В комнате было прохладно, опущенные жалюзи отсекали свет закатного солнца, и в помещении царил приятный полумрак.
Разулись.
Су Мин поставила поднос на низкий столик и упала на циновку.
Абэ сел напротив.
– Еда... – блаженно выдохнула женщина, подхватывая палочками один из трех кубиков высокоэнергетического рациона, лежащий на блюдце. – Вот что стоило с утра взять с собой? Нет, решила, найду, где поесть в обжитом-то секторе.
– Но не подумала, что не найдешь, когда, – улыбнулся Такеши.
Он открыл воду, наполнил стакан и указал на пакетики химсока. Су Мин, закинув в рот второй кубик, только отмахнулась, мол, любой. Абэ надорвал упаковку «Тропики» и высыпал.
– Сам-то пей, – Су Мин в два глотка осушила стакан и придвинула гостю тарелку снеков к пиву.
Такеши кивнул, но сперва снова налил воды собеседнице и насыпал еще порошка, только после этого открыл свое пиво и сделал глоток. Кореянка тем временем успела доесть третий кубик.
– Уф-ф-ф, – она осоловело обмякла на циновке.
– Ты так любишь сверхконцетраты? – спросил Абэ, надо же было хоть что-то говорить, а не сидеть идиот идиотом.
– Нет. Просто так быстрее. Не хотела, чтобы еда мешала разговору.
– Разговору... – собеседник помедлил, а потом достал из внутреннего кармана цилиндрический свёрток. – Пока мы не начали разговор. Это тебе. Чтобы и тебе сегодняшний день запомнился не только утренним происшествием.
– Спасибо, Такеши, – Су Мин приняла подарок и мягко сказала: – То, что случилось утром – это, конечно, не самое приятное, но не более того. Не первые сложные переговоры в моей жизни и даже не десятые. И уж точно не последние.
Говоря это, она развернула изящную тканевую упаковку, из которой извлекла лаконичный цилиндрический чехол.
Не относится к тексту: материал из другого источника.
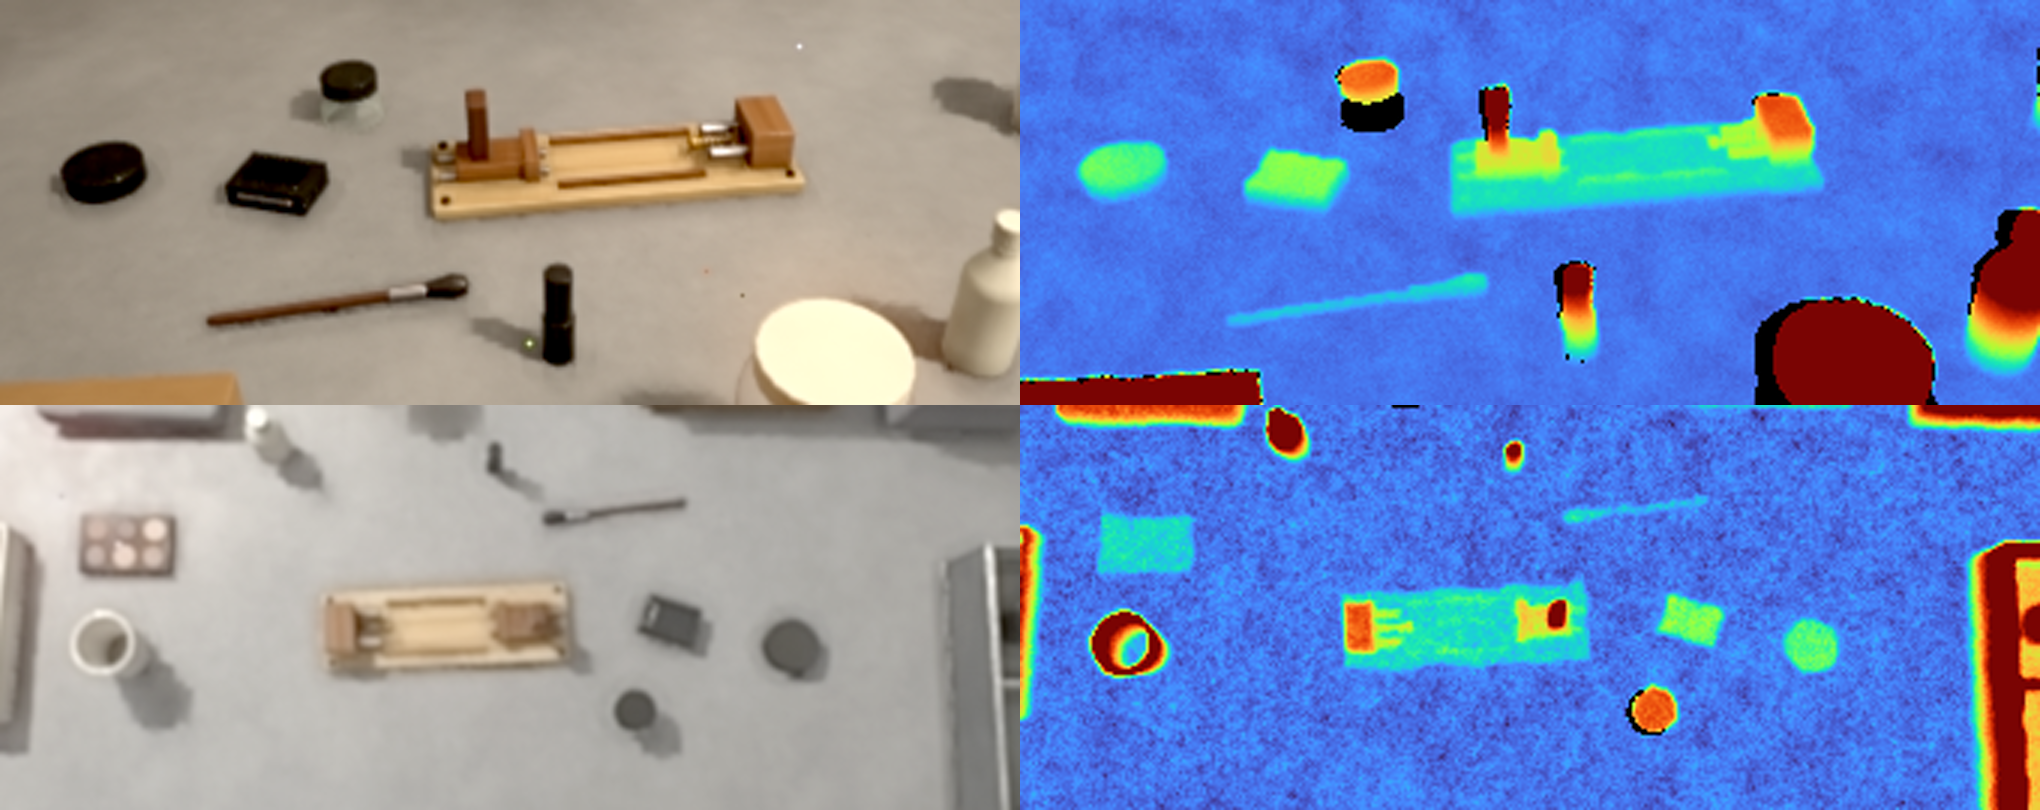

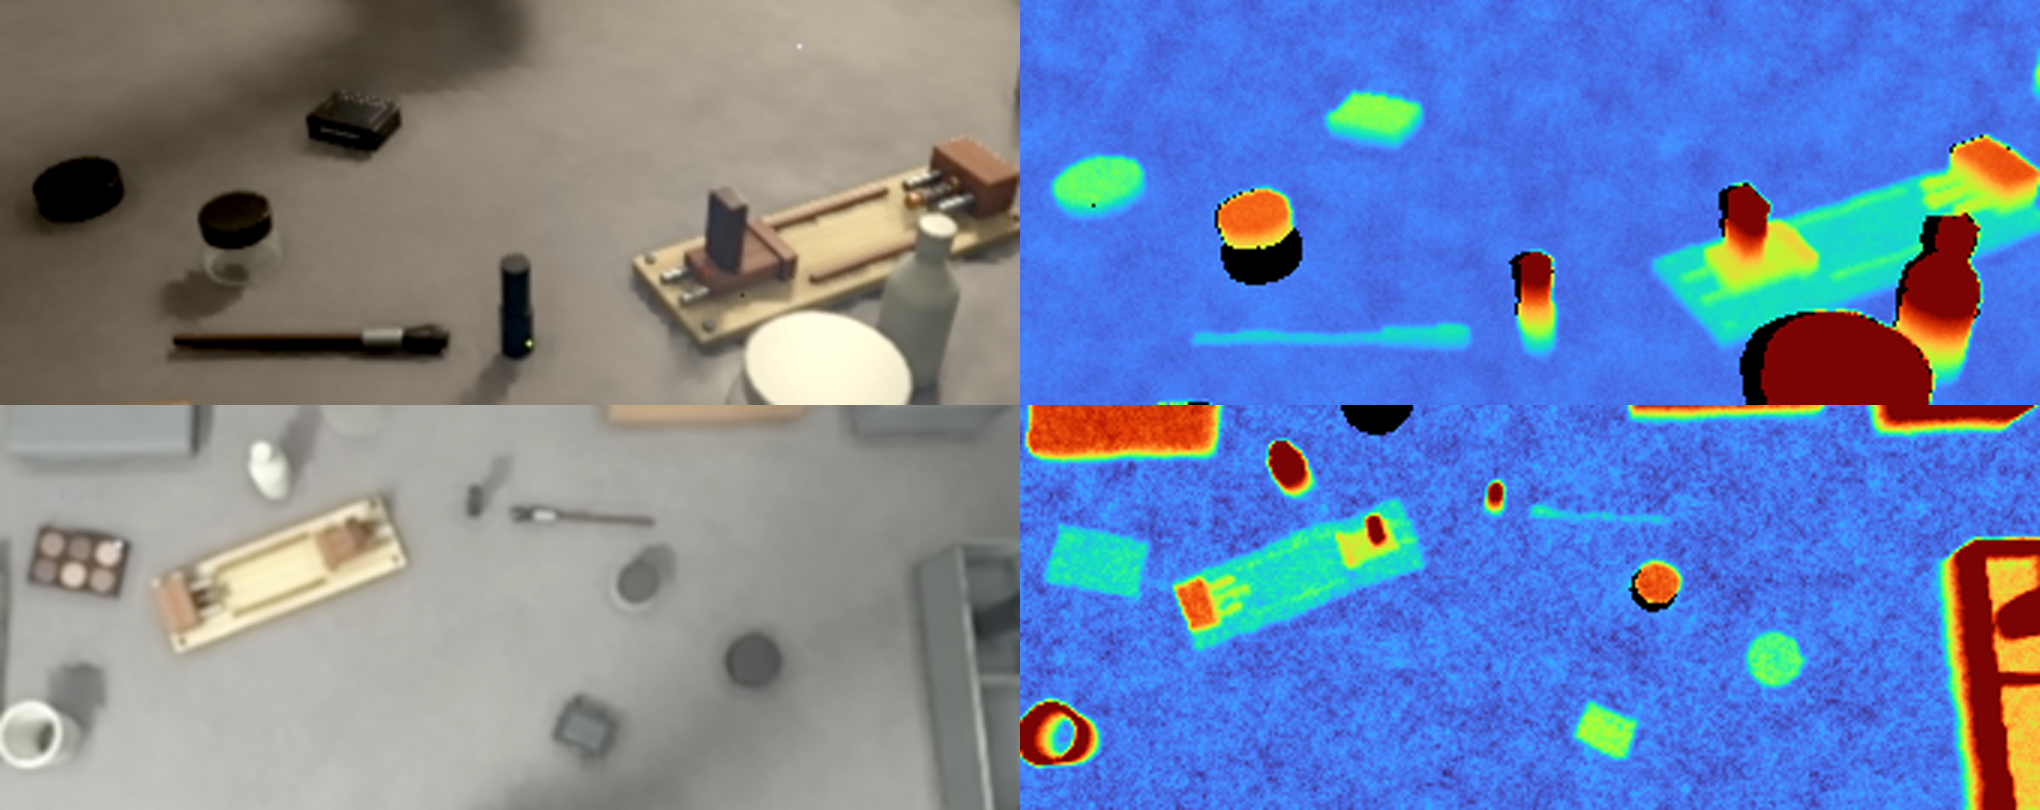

Вопросительно посмотрела на собеседника и, наконец, осторожно заглянула внутрь.
– Ничего себе! – Су Мин достала из чехла две длинные металлические заколки-спицы, увенчанные бледно-желтыми эмалевыми пионами очень тонкой работы. – Только ты мог додуматься подарить Заточке – заточки.
Она рассмеялась и резко воткнула металлические шпильки в столик прямо сквозь поднос, откинула голову, собрала волосы, завязала их в узел и крест-накрест зафиксировала подаренными заколками.
– Подожди секундочку, – Су Мин хлопнула в ладоши, включая свет, после чего закрепила комм в зажиме на подоконнике и медленно провернулась перед камерой. Устройство несколько раз мигнуло и негромко звякнуло. Женщина снова хлопнула в ладоши, выключая свет, а коммуникатор положила на стол и переключила в голорежим. Над стеклом девайса сразу возникла голограмма хозяйки. Су Мин плавно ее покрутила, любуясь изображением и не замечая, что сидящий напротив гость любуется ей самой.
– Как красиво… а что они значат? – тонкие пальцы коснулись наверший в виде цветов.
– Доверие, – коротко ответил японец.
– Приятно… – Су Мин слегка склонила голову, а потом мягко положила ладонь на запястье собеседника. – Такеши, со вчерашнего вечера ты ведешь себя странно. Это не мое дело, и я ни о чем не спрашиваю...
Она замялась, явно подбирая слова, и Абэ вдруг понял: сейчас или никогда. Потому что если он промолчит сейчас, то это навсегда останется между ними, как стена, как непреодолимая преграда, как тягостная тайна, как попытка показать себя лучше, чем есть на самом деле, как ложь. А самое главное – если он не расскажет сейчас, то потом уже не сможет. Никогда не сможет снова воскресить это в памяти, чтобы заново пережить однажды уже пережитую боль.
– Я знаю, что не спрашиваешь. Я расскажу сам.
Он немного помолчал, собираясь с мыслями. Абэ мог поделиться с Су Мин своим проступком, но не своим прошлым. Его проступок может причинить вред только ему. Но его прошлое может погубить их обоих.